MH370's location an 'almost inconceivable' mystery – final report

  03 October 2017    Read: 798
MH370's location an 'almost inconceivable' mystery – final report
Australian investigators have delivered their final report on the disappearance of Malaysia airlines flight MH370, saying the inability to bring closure for victims’ families was a “great tragedy” and “almost inconceivable” in the modern age.
It has now been three-and-a-half years since MH370 and its 239 passengers and crew were lost during a journey between Kuala Lumpur to Beijing.

Despite the largest and most expensive underwater search in history, the plane’s location has remained a mystery.

On Tuesday, the agency that coordinated the underwater search, the Australian Transport Safety Bureau (ATSB), released its final report into MH370’s disappearance.

The report gives significant detail on the search but offers little in the way of new evidence about the plane’s location.
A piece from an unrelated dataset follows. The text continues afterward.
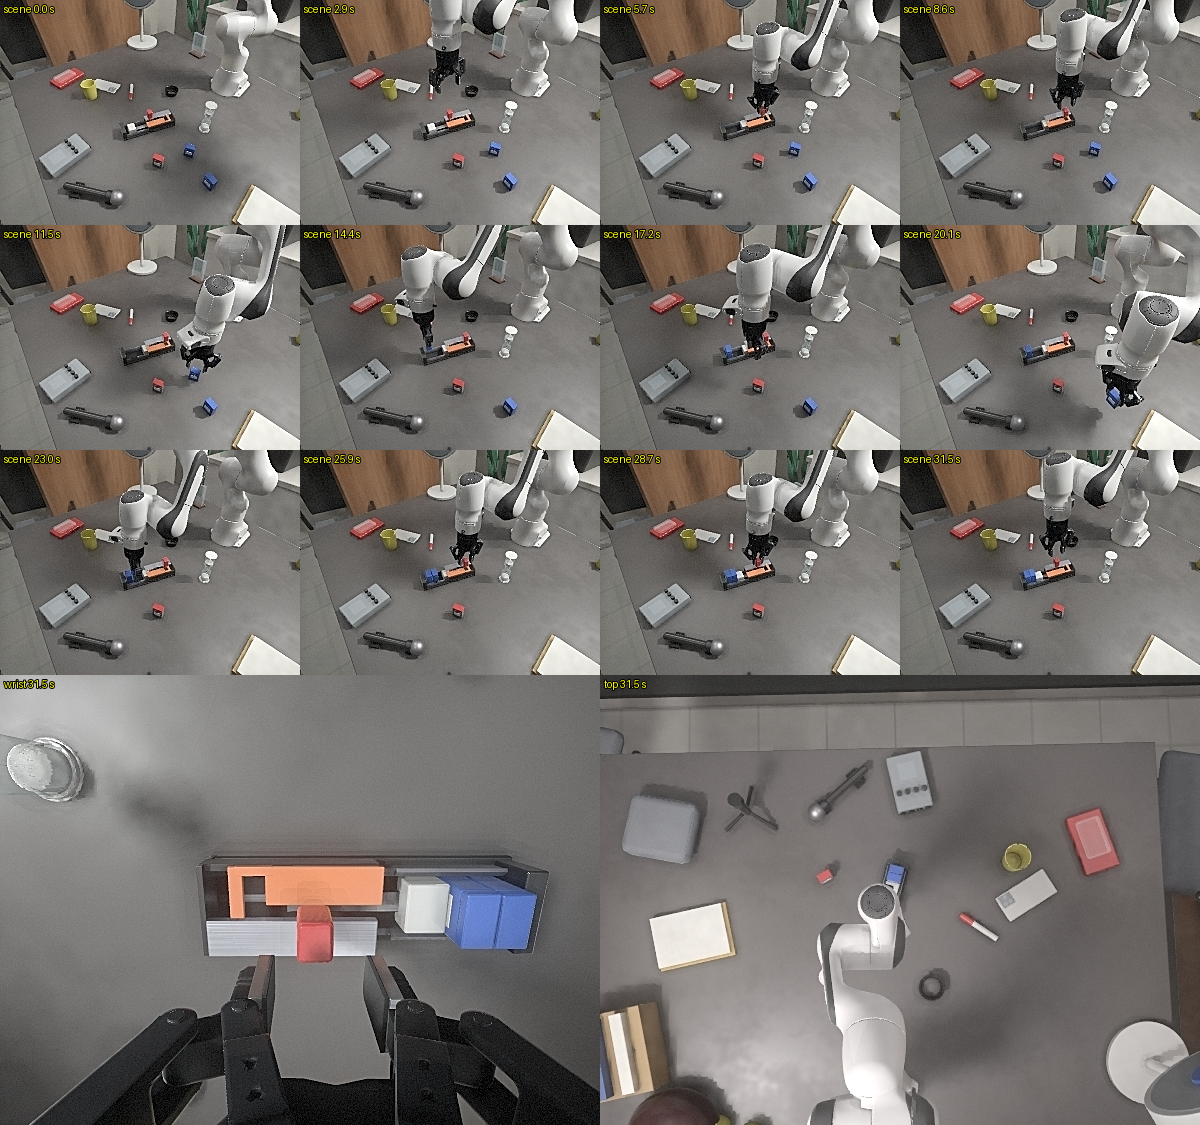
The search is only likely be reopened if credible new evidence emerges.

“It remains a great tragedy and we wish that we could have brought complete closure to the bereaved,” the ATSB chief commissioner, Greg Hood, said. “I hope, however, that they can take some solace in the fact that we did all we could do to find answers.”

The operation to find MH370 was suspended in January, after 1,046 days, causing anger among the relatives of some victims.

The suspension followed an unsuccessful underwater search 2,800km off the coast of Western Australia, which used an AU$160m deep-sea sonar search over 120,000sq km (46,000 sq miles).

The search, despite finding no new evidence of MH370’s whereabouts, helped to eliminate a large stretch of ocean as the location. The ATSB report said that meant the understanding of MH370’s location “is better now than it has ever been”.

“The underwater search has eliminated most of the high probability areas yielded by reconstructing the aircraft’s flight path and the debris drift studies conducted in the past 12 months have identified the most likely area with increasing precision,” the report said.

Following the underwater search, a re-analysis of satellite imagery had narrowed the plane’s likely resting place to an area of less than 25,000 square kilometres, the ATSB said.

A second Australian agency, the Commonwealth Scientific and Industrial Research Organisation, released a separate report on the search on Tuesday. Its report confirmed that early surface area searches, conducted immediately after MH370 went missing between March to April 2014, were effective.

The location of the Boeing 777 has become one of aviation’s greatest mysteries, unable to be solved by a multinational effort involving ships and aircraft from countries including India, China, the US and Australia.

MH370 veered off course and continued to fly for seven hours but sent no automatic transmissions after the first 38 minutes of flight. The plane’s last position was recorded at the northern tip of Sumatra.

The first 52 days of the surface search covered an area of several million square kilometres, while a simultaneous underwater search sought any sign of the aircraft’s underwater locator beacons.

Investigators were working from scant evidence. Initially, they had only aircraft performance information and satellite communication metadata, which were never intended for tracking an aircraft or pinpointing its final location.

Subsequently, long-term drift studies were used to trace the origin on MH370 debris, which had been floating for long periods, in some cases more than two years.

More recently, debris was found on the shores of Indian Ocean islands and the east African coastline, in 2015 and 2016.

The new discoveries, along with a re-analysis of satellite imagery, helped investigators narrow the area within which MH370 went down.

Several “rogue pilot” theories about the plane’s disappearance have centred on the pilot Captain Zaharie Ahmad Shah, 53, and co-pilot Fariq Abdul Hamid, 27.

The apparent cutting off of communications equipment on the plane, particularly the transponder, confused investigators. The transponder could have been used to send coded messages to ground crews in the event of an emergency.

Other theories have involved sabotage, electrical failure, fire, depressurisation of the cockpit, or personal or psychological problems of the passengers. Political hijacking has been ruled out by investigators.

But the ATSB’s report found the reasons for the loss of MH370 could not be established with any certainty until it is found.

“It is almost inconceivable and certainly societally unacceptable in the modern aviation era with 10 million passengers boarding commercial aircraft every day, for a large commercial aircraft to be missing and for the world not to know with certainty what became of the aircraft and those on board,” the report said.